| By: By Nan S. Langowitz

The past few years have been tough and turbulent for most business leaders. But a growing body of Babson research shows that that the entrepreneurial leadership exhibited by the CEOs of many small and mid-sized companies can serve as a model for how any manager can navigate and thrive during adversity.

The past few years have been tough and turbulent for most business leaders. But a growing body of Babson research shows that that the entrepreneurial leadership exhibited by the CEOs of many small and mid-sized companies can serve as a model for how any manager can navigate and thrive during adversity.

Below, I highlight three ways entrepreneurial leaders differentiate themselves, based on my recent research. In my teaching and conversations with chief executives, I’ve found that these leadership tendencies and practices often provide insight and practical guidance:

Think and act like managers and entrepreneurs simultaneously.

The key word here is “and.” To no one’s surprise, maintaining profitability and controlling business costs are the top two concerns CEOs report, reflecting the pressing times of the economic downturn. A tough economy makes any executive focus on the basics of business management but what differentiates the best leaders is a willingness to view adversity as an opportunity to rethink. To update the old phrase: necessity is the mother of reinvention.

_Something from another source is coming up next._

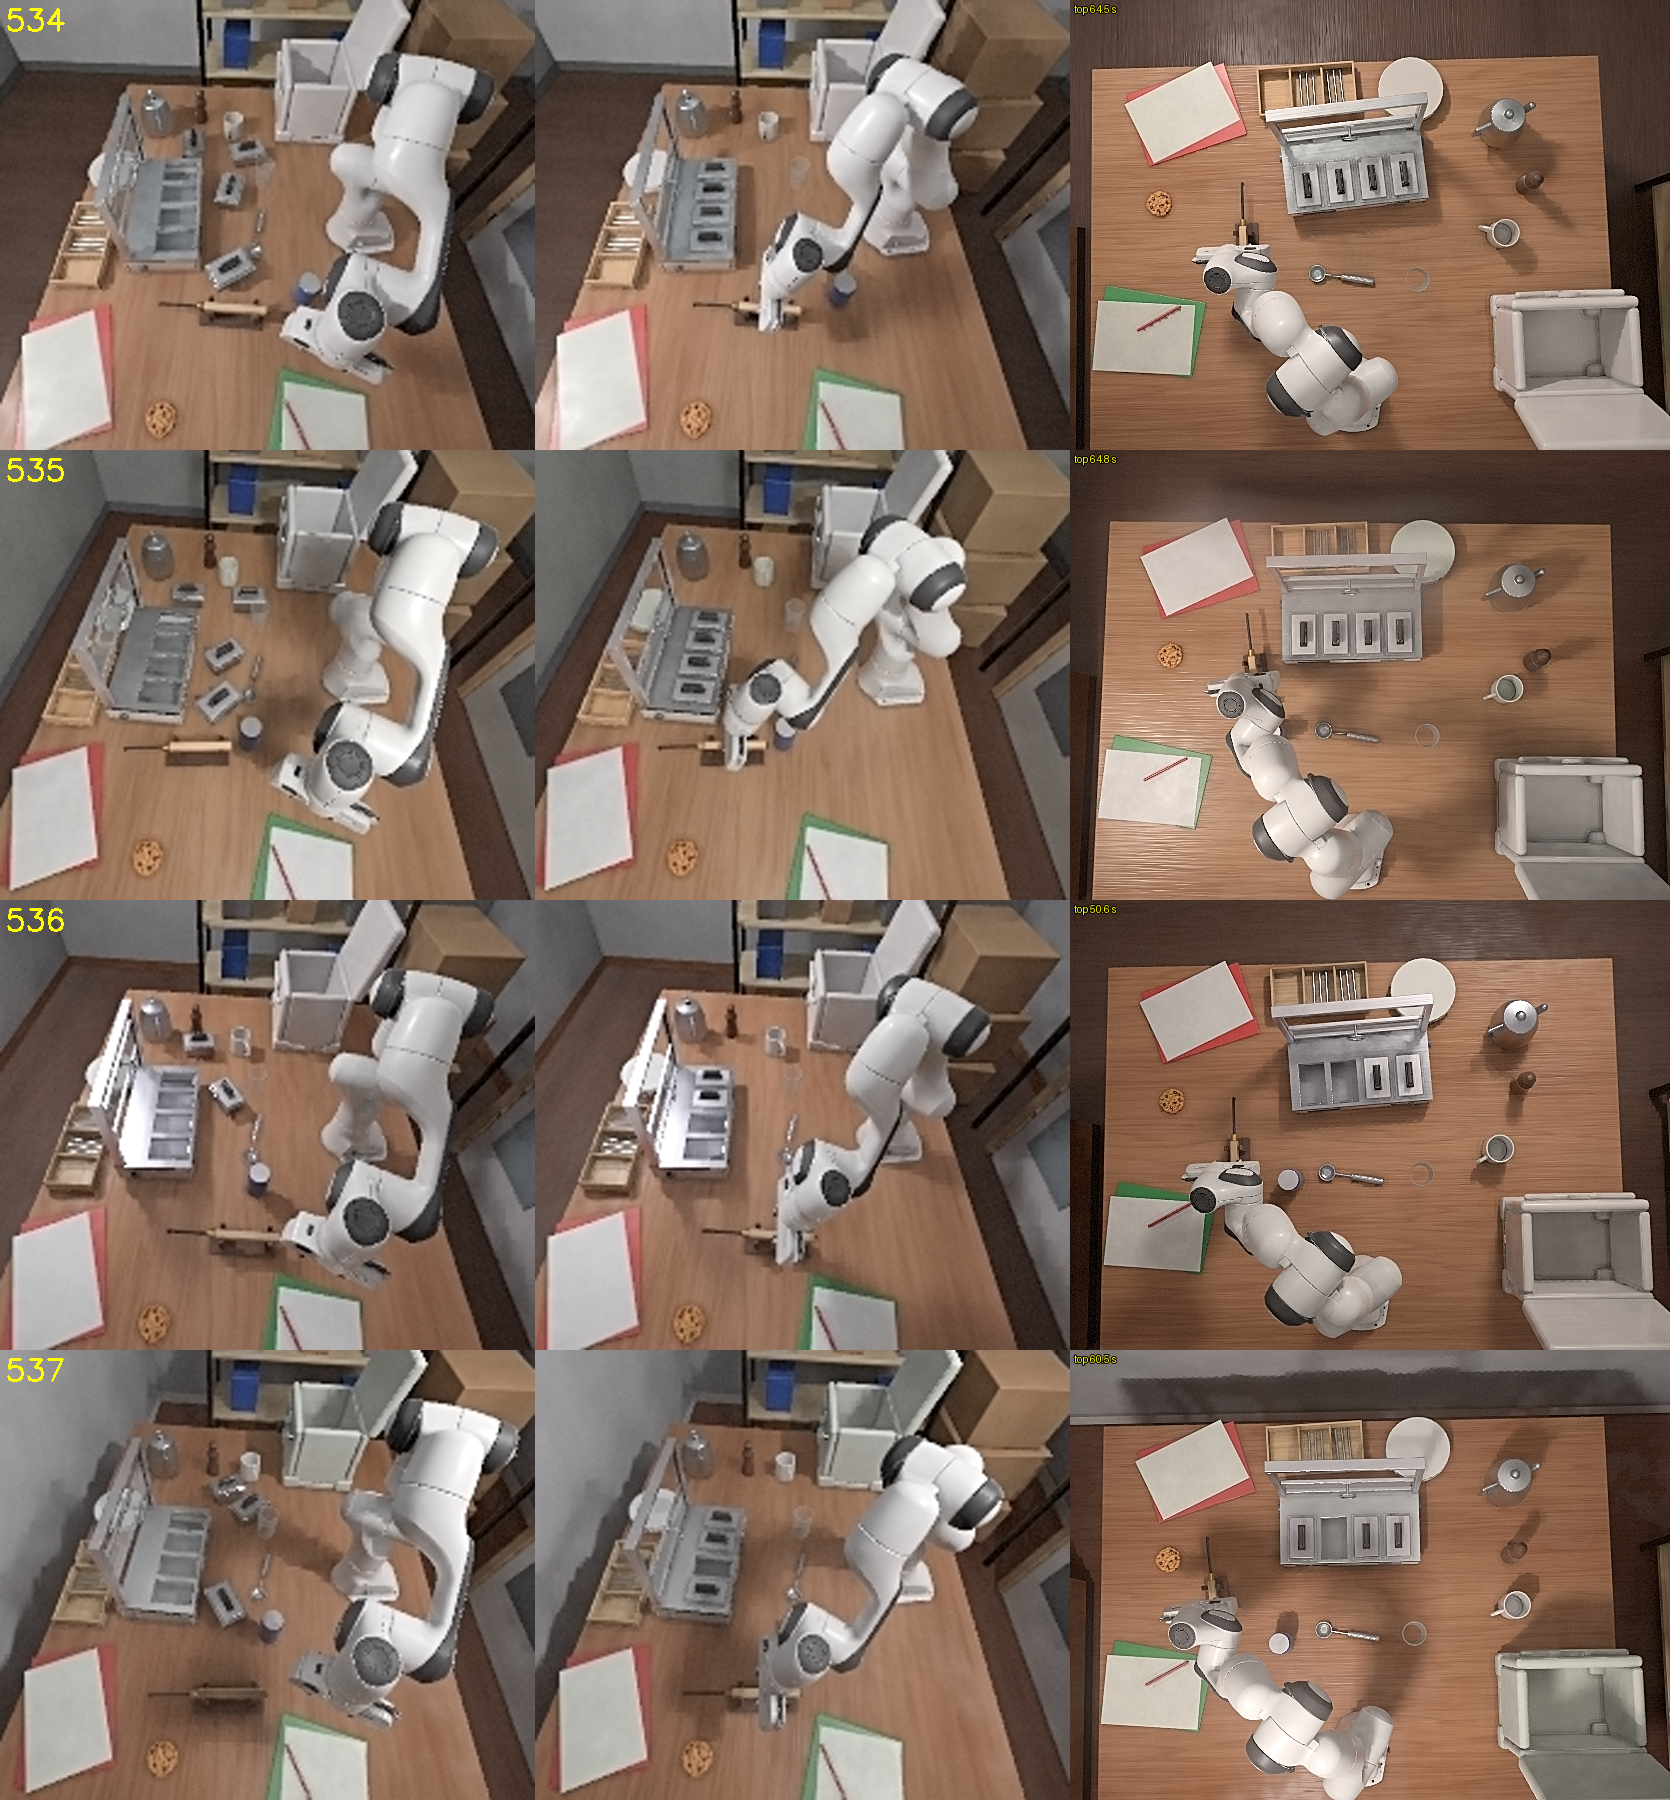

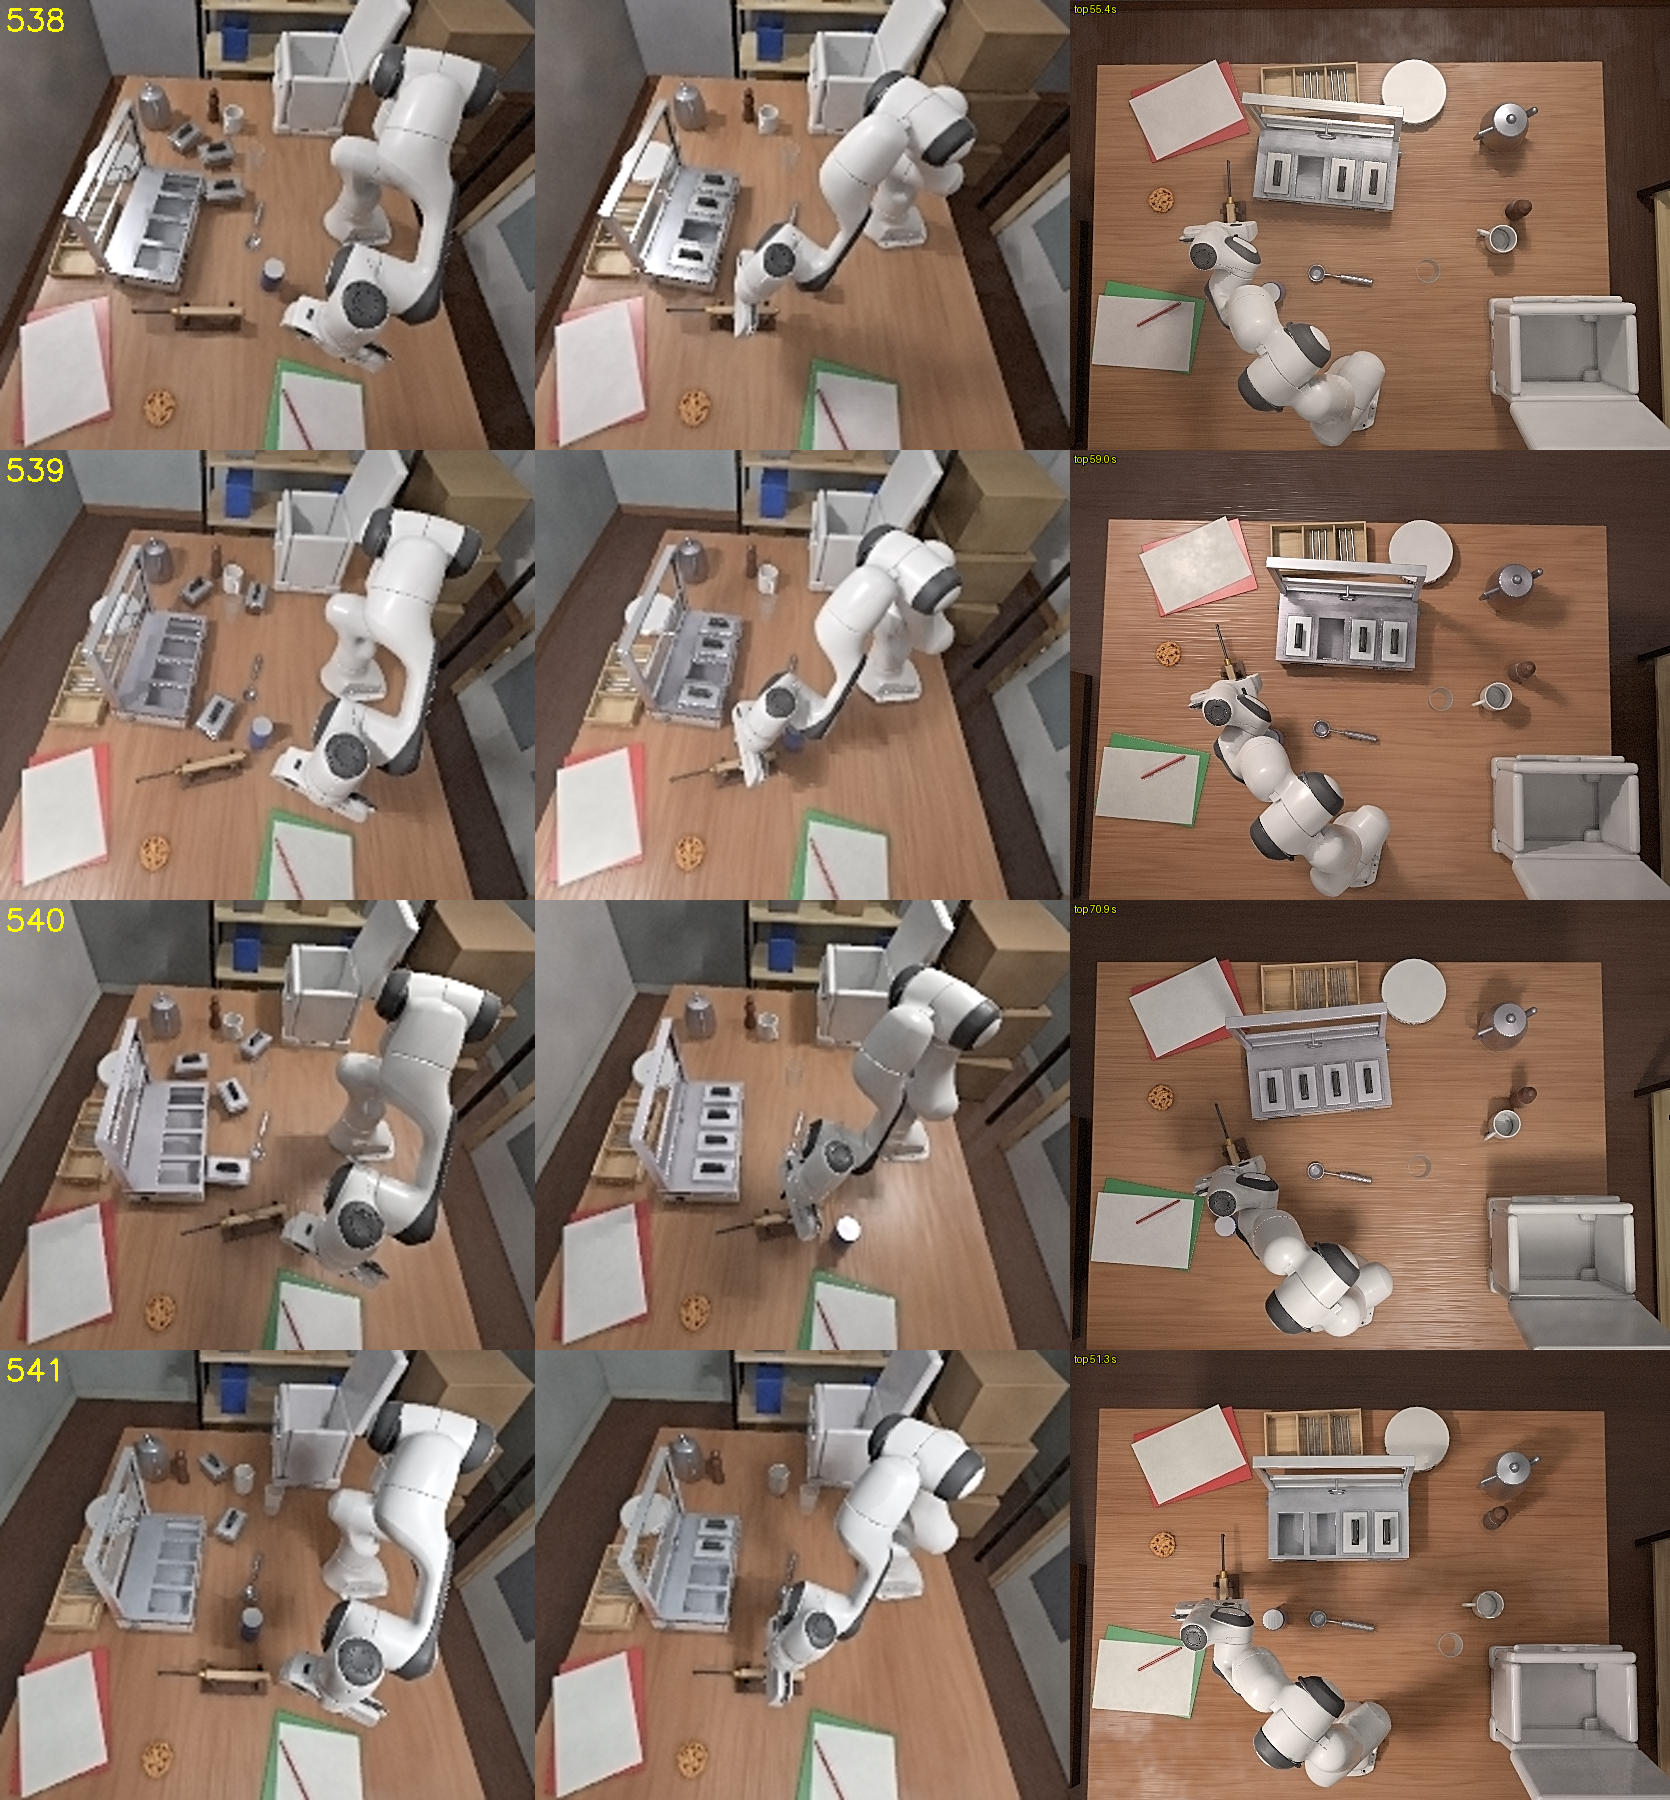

Many CEOs are taking a “back to the future” approach to recenter their companies. For instance, they report rethinking and analyzing the process by which the company grew, helping them find inefficiencies that can be corrected and waste that can be eliminated to drive toward profitability. And, not only are they re-examining the nuts and bolts, they’re getting excited about the new possibilities that doing so is uncovering. As one respondent said, “We need to be more efficient, we need to play like a bigger company—we’re looking at changes that five years ago we would never have talked about—better, cheaper, smarter . . . in some ways it’s kind of fun.” For these leaders, there is serious management going on, but there also is a constant counterpoint of opportunity seeking.

Combine opportunity evaluation with a bias for action.

The opportunity seeking behavior entails both a discipline to evaluate opportunities carefully and a predisposition for action. For example, some firms use “Plan B” budgets as a decision guide for what investments or expenses could be delayed if the economy declined. The discipline of opportunity evaluation—whether it be through budgets, financial forecasts, strategic planning, or vision statements—can be essential to filter opportunities as well. One CEO noted, “There are so many opportunities to acquire talented staff as well as new clients, you have to be careful on weeding out, knowing what you want—all of those opportunities just seem to get louder.”

CEOs report moving quickly to capitalize on opportunity. Lines of business may potentially be merged for greater impact and new cross-selling opportunities; new niches can be found that exploit a previously undisclosed characteristic of a product or service; moving to a vendor-supplied core material might free up the opportunity to focus on expanding other parts of the business. As one CEO put it, “We have to be on top of our game, finding new ways. . . . We see once-in-a-lifetime real estate opportunities with favorable lease terms; the smart companies will try to find opportunities rather than doom—I get pretty excited.”

Focus on the people and the organizational culture.

A distinguishing characteristic of leaders successfully navigating the downturn is an exceptional focus on the firm’s employees and organizational culture. The oft-said business maxim that “our people are our greatest asset” can be severely tested in an economic downturn. Yet CEOs who want to maintain the ability to offer a great product or service and provide winning customer care know that it becomes even more important to focus on employee satisfaction during adversity. They report redoubling their efforts to maintain morale, enhance employee effectiveness, and build both confidence and camaraderie to energize the organization.

These executives are well aware that all eyes are on them and their attitude, and work to energize their staff with a positive vision while being clear about the conditions the firm faces. They focus on being decisive and fair, on overcommunicating (to quash the rumor mill), and celebrating the small wins as they come. One CEO reflected, “Organizational culture is really important—keeping positive, frank but open communication with staff, thinking through strategies to work with employees, having the management team in the trenches. The staff is committed to help us. . . . We’re still doing philanthropy programs because we don’t want to drop our commitment; it sends a negative value message to our employees.”

Small and mid-size firms are weathering this storm. The typical CEO has seen at least one previous downturn and many already had begun to put plans in place in anticipation of a recessionary environment. While most said that this business cycle was unlike any they had previously experienced, their focus on steering toward a sunny horizon rather than staring at the nearest crashing wave, stood out through the research. As one of them put it, “A recession forces good habits—those stick when the economy bounces back.” And another noted, “You need to make really quick decisions, realizing you’re in a different era; but just because the news says the world is falling in doesn’t mean your business is—think about how you can take advantage of the new economy, to position for opportunity based on what you do well.” In my analysis, the three entrepreneurial leadership practices—managing while adopting an opportunity focus, proactively acting on opportunity, and taking a people-centered approach—can be winning methods for any executive or aspiring leader in these adverse times.